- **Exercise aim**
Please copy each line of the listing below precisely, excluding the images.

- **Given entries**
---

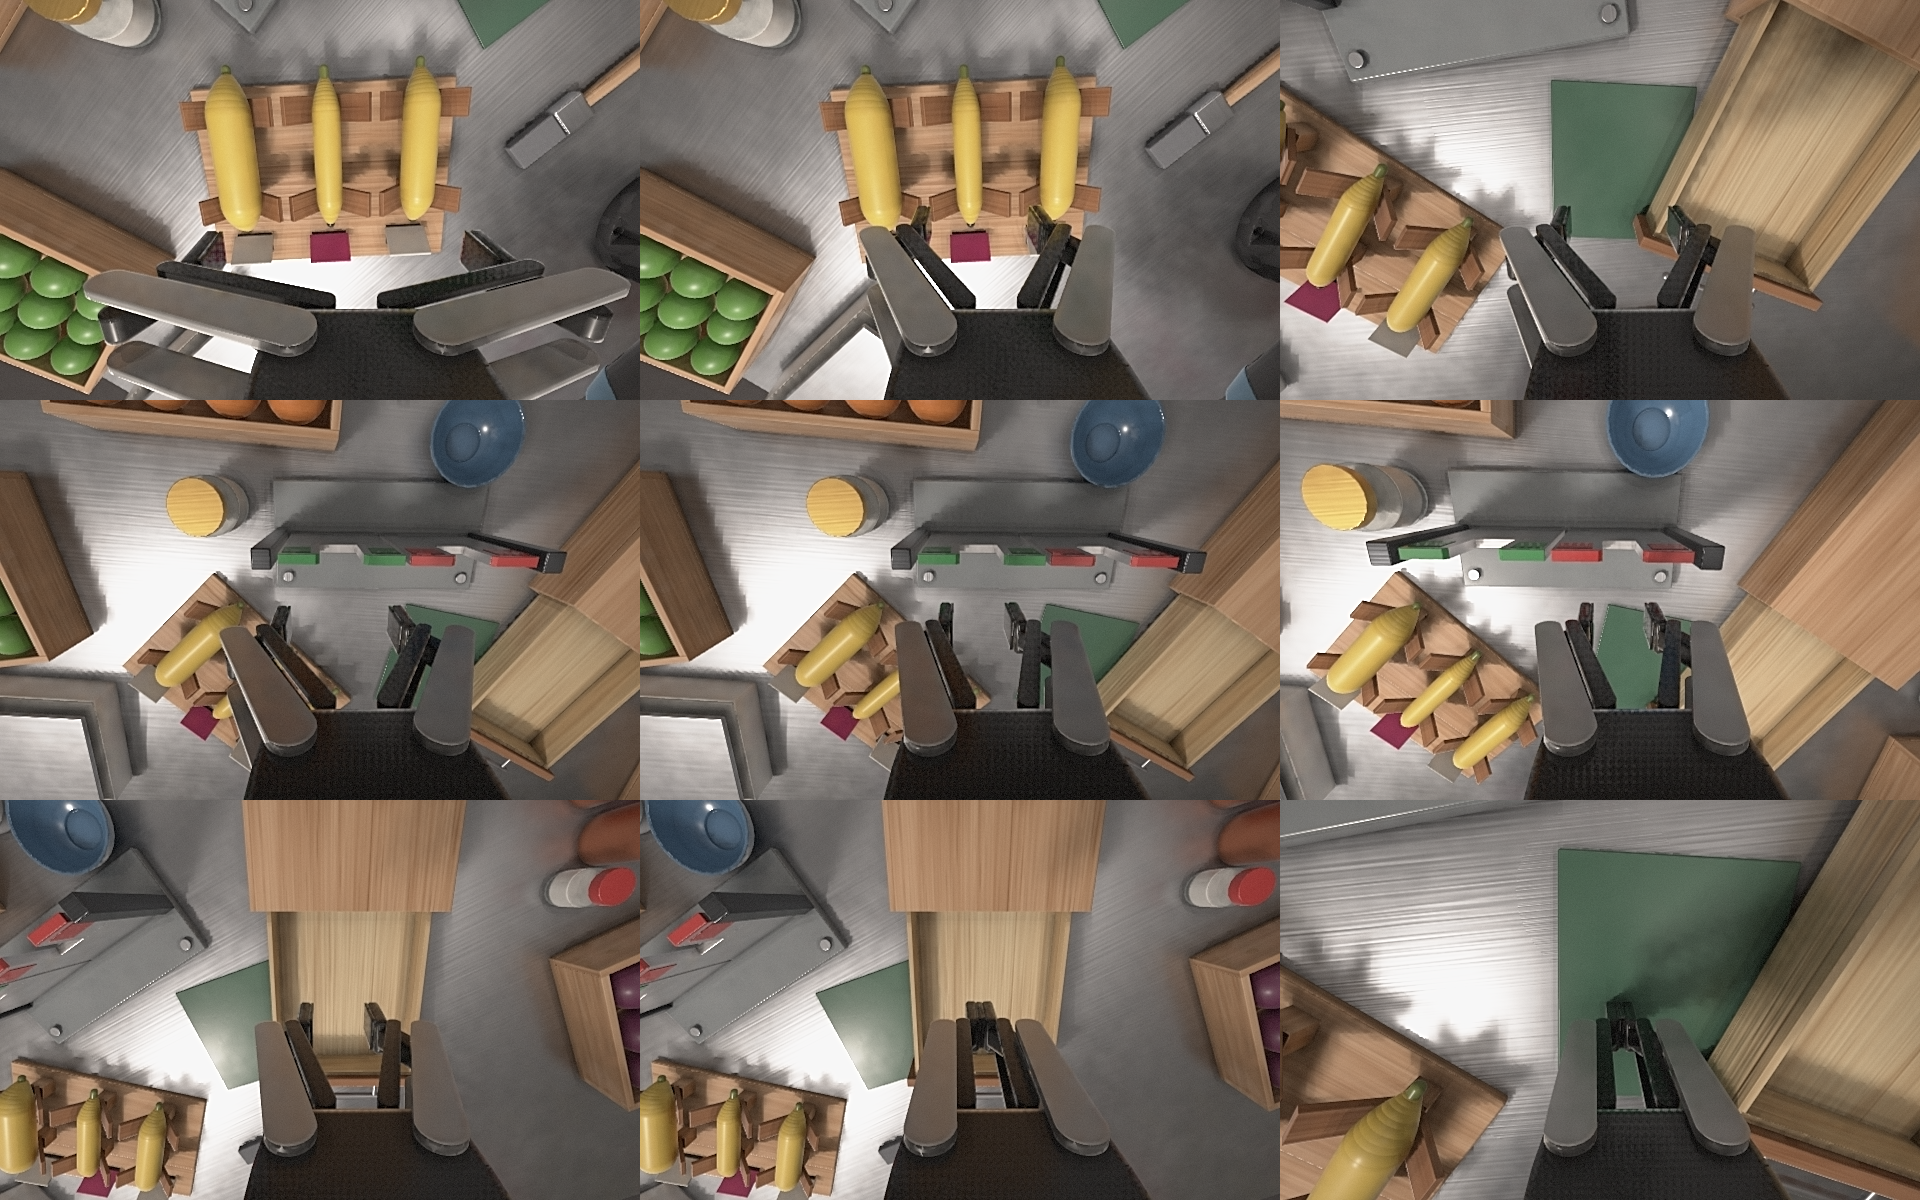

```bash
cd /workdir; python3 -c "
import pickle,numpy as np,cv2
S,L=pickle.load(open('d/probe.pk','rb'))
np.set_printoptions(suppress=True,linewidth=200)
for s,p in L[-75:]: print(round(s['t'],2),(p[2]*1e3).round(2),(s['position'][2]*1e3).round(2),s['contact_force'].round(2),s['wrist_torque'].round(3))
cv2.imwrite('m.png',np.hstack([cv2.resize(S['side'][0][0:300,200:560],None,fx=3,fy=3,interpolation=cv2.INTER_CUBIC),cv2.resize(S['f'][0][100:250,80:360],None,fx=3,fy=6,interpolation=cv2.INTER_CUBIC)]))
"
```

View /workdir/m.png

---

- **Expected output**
```bash
cd /workdir; python3 -c "
import pickle,numpy as np,cv2
S,L=pickle.load(open('d/probe.pk','rb'))
np.set_printoptions(suppress=True,linewidth=200)
for s,p in L[-75:]: print(round(s['t'],2),(p[2]*1e3).round(2),(s['position'][2]*1e3).round(2),s['contact_force'].round(2),s['wrist_torque'].round(3))
cv2.imwrite('m.png',np.hstack([cv2.resize(S['side'][0][0:300,200:560],None,fx=3,fy=3,interpolation=cv2.INTER_CUBIC),cv2.resize(S['f'][0][100:250,80:360],None,fx=3,fy=6,interpolation=cv2.INTER_CUBIC)]))
"
```

View /workdir/m.png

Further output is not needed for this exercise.